Monday, April 20, 2009

Bloodless Spine Surgery: Pictures & Explanations


Section 1 covers common spinal conditions such as cervical, thoracic and lumbar herniated discs, degenerative disc disease, spinal stenosis, spondylolisthesis and scoliosis. Each problem is explained and illustrated. The classical symptoms, standard signs, traditional and non-traditional treatments along with surgical interventions are explained. Preventative techniques are described. Section 2 shows the medical evaluations and strategies necessary for safe spinal surgery.
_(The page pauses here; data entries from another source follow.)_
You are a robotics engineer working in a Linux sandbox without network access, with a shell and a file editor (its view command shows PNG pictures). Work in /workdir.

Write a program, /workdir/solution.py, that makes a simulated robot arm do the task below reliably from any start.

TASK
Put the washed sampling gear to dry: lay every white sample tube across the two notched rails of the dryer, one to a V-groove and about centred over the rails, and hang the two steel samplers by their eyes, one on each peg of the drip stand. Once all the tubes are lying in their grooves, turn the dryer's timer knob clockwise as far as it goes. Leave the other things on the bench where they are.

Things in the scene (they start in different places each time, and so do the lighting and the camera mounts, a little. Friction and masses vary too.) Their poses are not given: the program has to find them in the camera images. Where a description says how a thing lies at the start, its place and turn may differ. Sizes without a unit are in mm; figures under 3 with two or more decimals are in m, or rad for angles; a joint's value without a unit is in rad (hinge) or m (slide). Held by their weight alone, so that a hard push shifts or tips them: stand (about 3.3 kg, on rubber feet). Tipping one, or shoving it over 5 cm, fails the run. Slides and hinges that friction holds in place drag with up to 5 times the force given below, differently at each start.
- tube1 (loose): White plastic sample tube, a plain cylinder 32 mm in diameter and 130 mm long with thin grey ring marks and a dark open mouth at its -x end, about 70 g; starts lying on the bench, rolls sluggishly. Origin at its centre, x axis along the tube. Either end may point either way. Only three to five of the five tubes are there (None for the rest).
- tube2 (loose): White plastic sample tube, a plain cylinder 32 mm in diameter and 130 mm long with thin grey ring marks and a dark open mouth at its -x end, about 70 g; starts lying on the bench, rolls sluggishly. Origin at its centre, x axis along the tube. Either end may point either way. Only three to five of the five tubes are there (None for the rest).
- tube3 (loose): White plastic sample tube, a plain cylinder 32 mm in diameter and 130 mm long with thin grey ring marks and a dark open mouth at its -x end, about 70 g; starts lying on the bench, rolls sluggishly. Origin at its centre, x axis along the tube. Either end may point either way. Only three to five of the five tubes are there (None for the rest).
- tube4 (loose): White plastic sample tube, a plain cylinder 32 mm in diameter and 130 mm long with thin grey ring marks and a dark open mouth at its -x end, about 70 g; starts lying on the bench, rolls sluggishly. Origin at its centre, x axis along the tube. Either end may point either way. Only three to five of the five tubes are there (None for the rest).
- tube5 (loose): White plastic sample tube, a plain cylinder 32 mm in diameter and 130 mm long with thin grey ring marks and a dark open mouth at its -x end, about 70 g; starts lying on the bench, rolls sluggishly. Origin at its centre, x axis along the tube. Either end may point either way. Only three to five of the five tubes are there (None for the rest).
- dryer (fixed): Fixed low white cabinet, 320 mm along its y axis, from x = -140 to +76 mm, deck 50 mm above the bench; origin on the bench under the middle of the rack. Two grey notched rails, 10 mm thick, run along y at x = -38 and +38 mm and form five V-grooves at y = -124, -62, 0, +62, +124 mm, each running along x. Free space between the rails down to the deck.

Basic medical, vascular, cardiac, hematological, pre-operative bloodless and pre-operative bloodless assessments for Jehovah's witnesses are covered. Section 3 takes the patient to spinal surgery. The concepts of radial arterial catheter, foley catheter, central access catheter, swan-ganz catheter, regional anesthesia, hypotensive anesthesia, fluroscopic evaluation, intraoperative neuromonitoring, pre-operative decisions, four-poster table, bovie and bipolar coagulator, Aquamantis coagulator, harmonic scalpel, high intensity headlights, futuristic surgical suite and innovative bloodless instruments along with techniques of surgery are illustrated and explained in language for the general public. Section 4 shows patient case reports displaying standard spinal decompression, complex spinal reconstruction, spinal fusion in Jehovah's witnesses and spinal fusion in patients with hemophilia along with kyphoplasty performed in an osteoporotic older patient. Section 5 is a thorough bloodless terminology dictionary which includes factors such as acute normovolemic hemodilution, allogenic blood and risk factors, anemia, anesthesiology, autologous self-salvage, auto-transfusion, blood safety data, cost of blood transfusion, factors used in transfusion, epinephrine, erythropoietin, fibrin sealants, gelatin and various dietary supplementations such as vitamins B12 and C necessary to augment iron storage.